Grandes rios como o Reno, o Loire ou o Tamisa viram o seu caudal diminuir, centrais nucleares tiveram de parar produção por falta de água e surgiram destroços de navios ou de equipamentos afundados da II Guerra Mundial.

Os lençóis freáticos, apesar de terem sido bem reabastecidos neste inverno, começaram a baixar em França, no Piemonte italiano e em Espanha, obrigando vários municípios a receberem abastecimento de água potável.

Também nos campos, a água já provoca uma falta crua, afetando os rendimentos do milho e do girassol e contribuindo para a antecipação das vindimas e das colheitas.

Mesmo no mar, o termómetro disparou. Em julho, o Mediterrâneo registou a temperatura média da superfície mais elevada de sempre para este mês, com 27,07 °C.

Mas este verão extremo antecipa apenas o futuro, avisa Jean Jouzel.

“Em 2100, há grandes probabilidades de que 2026, se tomarmos esse ano como referência, seja considerado ‘um verão normal’, adverte, pedindo uma “tomada de consciência”.

“É preciso compreender que nos dirigimos para uma catástrofe se não conseguirmos inverter as tendências”, salientou, a partir da sua Bretanha natal, antiga província húmida e atlântica onde o termómetro ultrapassou várias vezes os 40 graus este verão.

Oceanos

A temperatura da água à superfície dos oceanos no mundo atingiu 21,1ºC, em média, no sábado, um recorde absoluto para um dia, devido ao aquecimento global e do fenómeno climático El Niño, anunciou hoje o observatório europeu Copernicus.

O recorde de temperatura superou o estabelecido em março de 2024, de 21,09ºC, numa altura em que o fenómeno El Niño pode ser o mais significativo jamais registado, de acordo com os cientistas.

O El Niño é um fenômeno climático global que surge de variações nos ventos e nas temperaturas da superfície do mar sobre o Oceano Pacífico tropical.
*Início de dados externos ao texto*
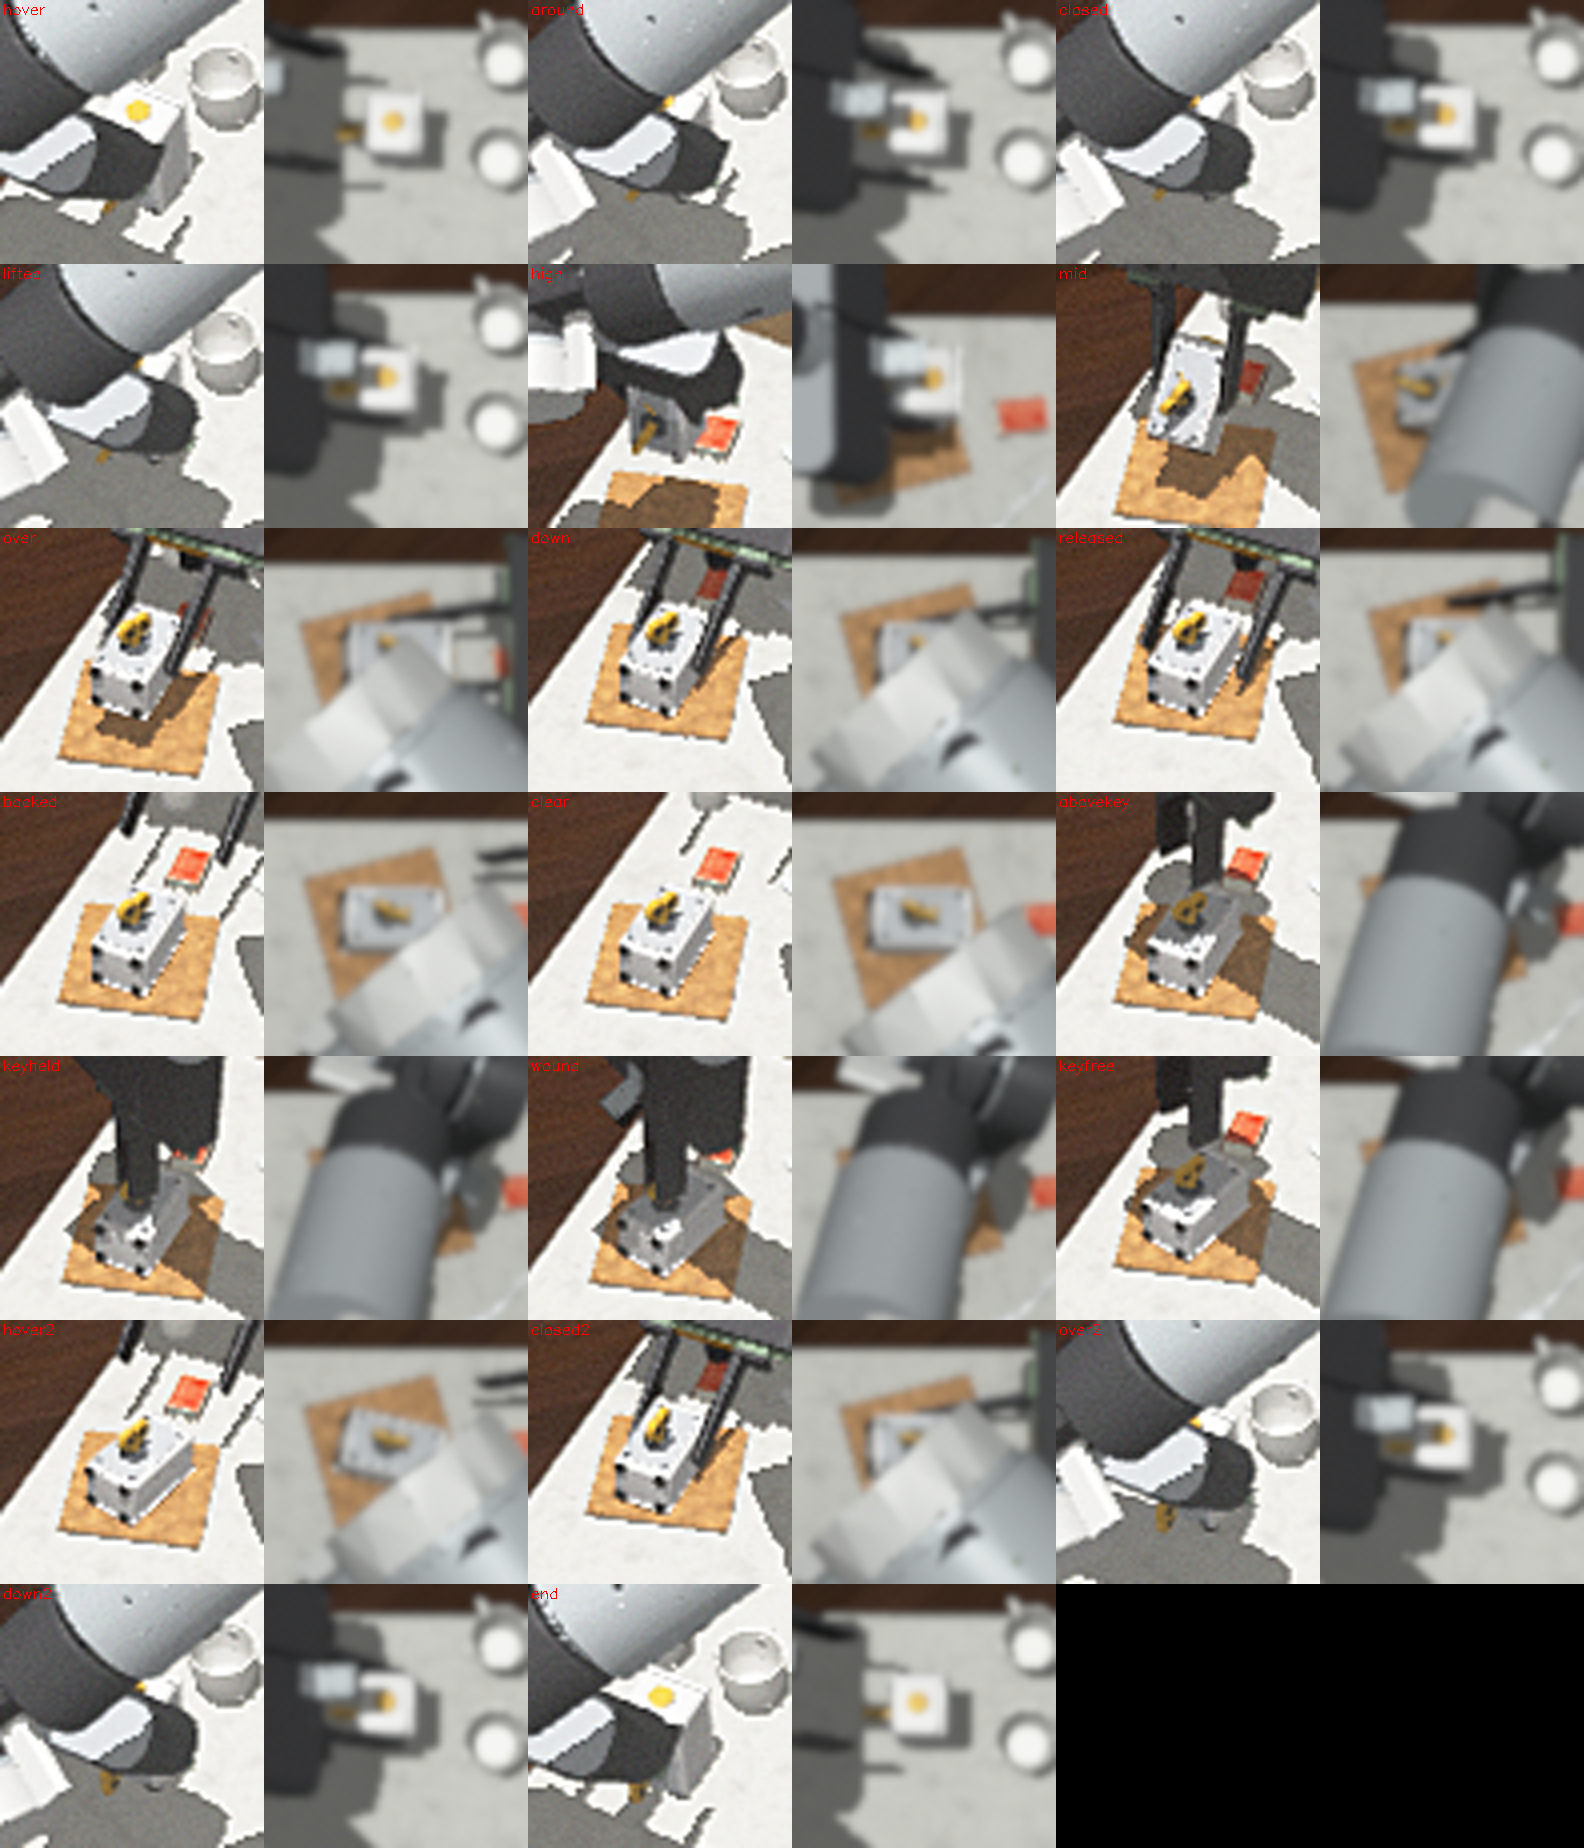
Com este fenômeno natural, que regressa a cada dois a sete anos, as águas de superfície no centro e no leste do oceano Pacífico equatorial aquecem, o que provoca durante meses alterações substanciais nos regimes de ventos, pressão e precipitações à escala global.
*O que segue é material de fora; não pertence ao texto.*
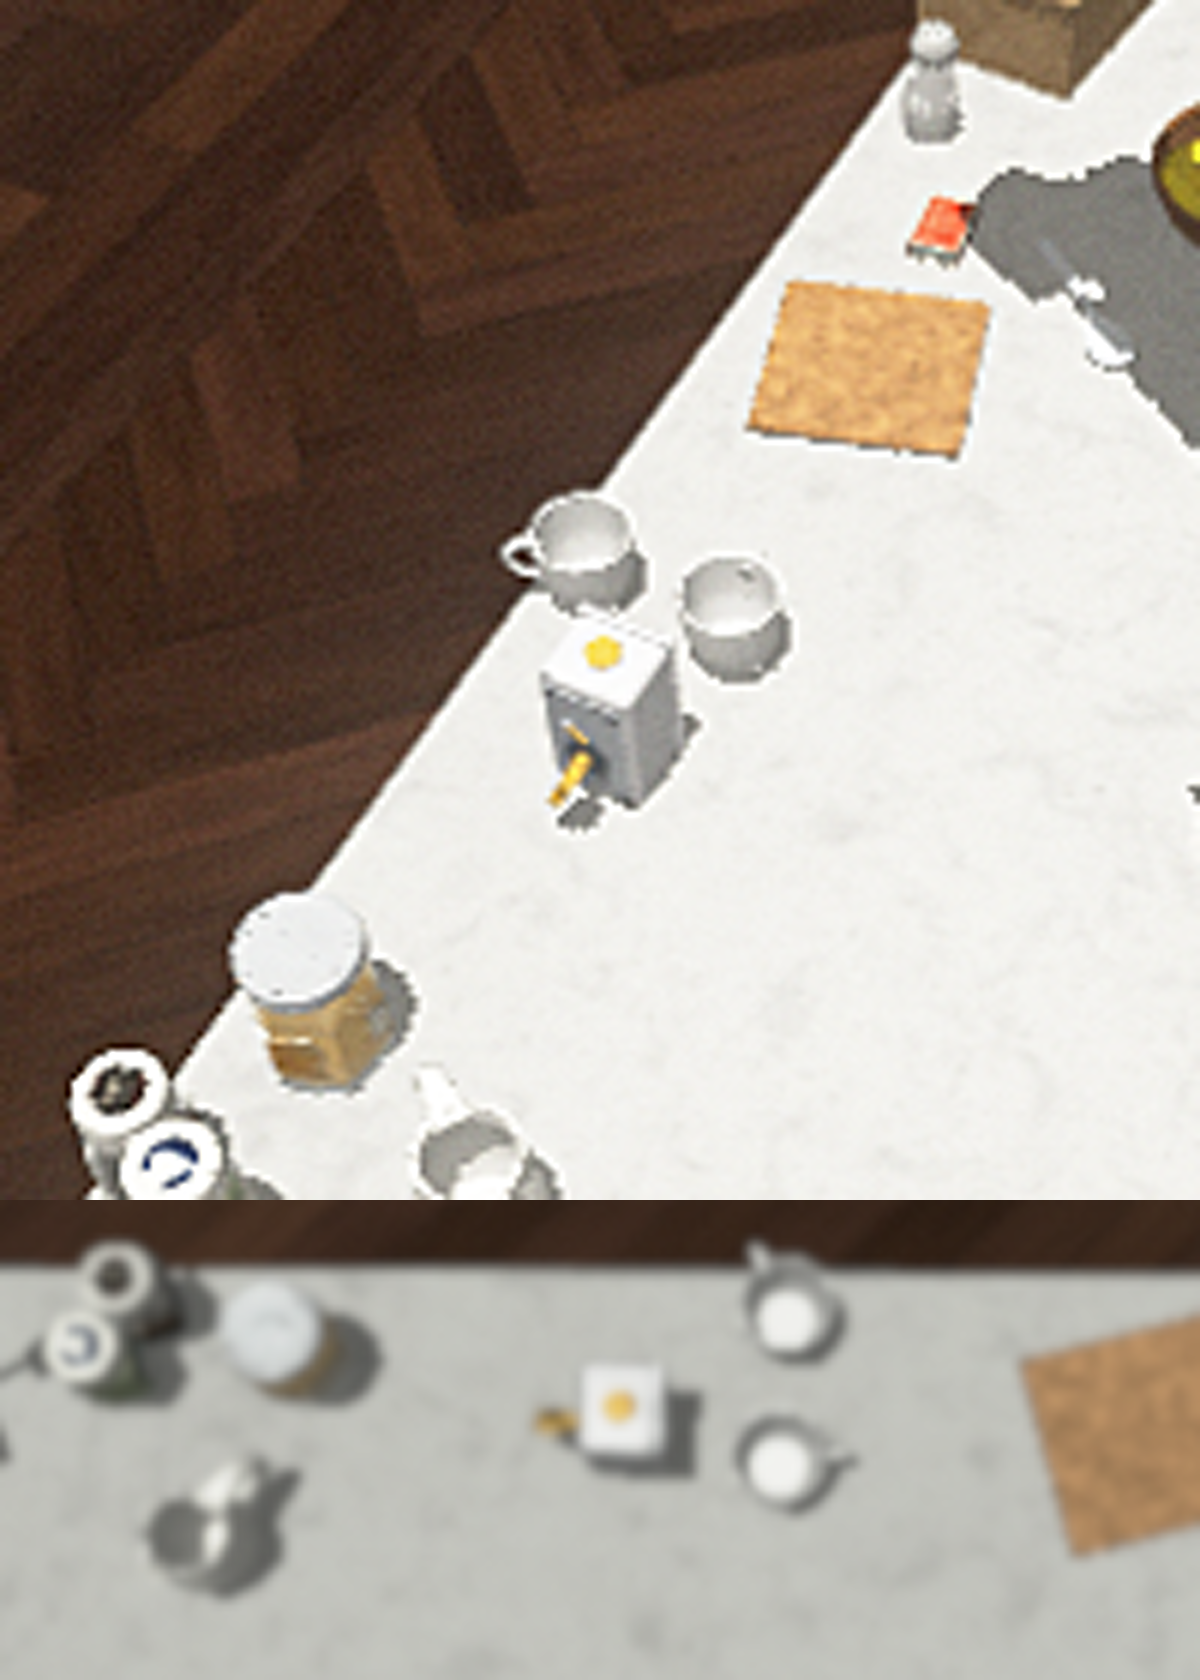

O fenômeno climático junta-se a uma tendência de aquecimento dos oceanos, devido à acumulação de gases com efeito de estufa na atmosfera.

O recorde diário registado no mês de agosto é invulgar, assinala o Copernicus em comunicado, citado pela AFP, porque as temperaturas oceânicas globais “atingem geralmente o seu nível mais elevado em março e abril”, no final do verão no hemisfério sul, onde se localizam as maiores áreas oceânicas.

Os oceanos têm um papel regulador do clima ao absorverem 90% do calor em excesso gerado pela atividade humana, sobretudo o uso de combustíveis fósseis, como o petróleo, gás e carvão.

“O recorde é um novo sinal evidente de um oceano sujeito a um stress crescente”, frisou Samantha Burgess, do Copernicus, citada no comunicado.

“À medida que as temperaturas oceânicas continuam a aumentar, os riscos para os ecossistemas marinhos e as comunidades costeiras aumentam igualmente”, acrescenta.

O aumento da temperatura nos oceanos aumenta igualmente o risco de fenómenos meteorológicos extremos, recorda o Copernicus, referindo que um oceano mais quente transporta mais calor e humidade para a atmosfera, o que pode intensificar a precipitação e as tempestades.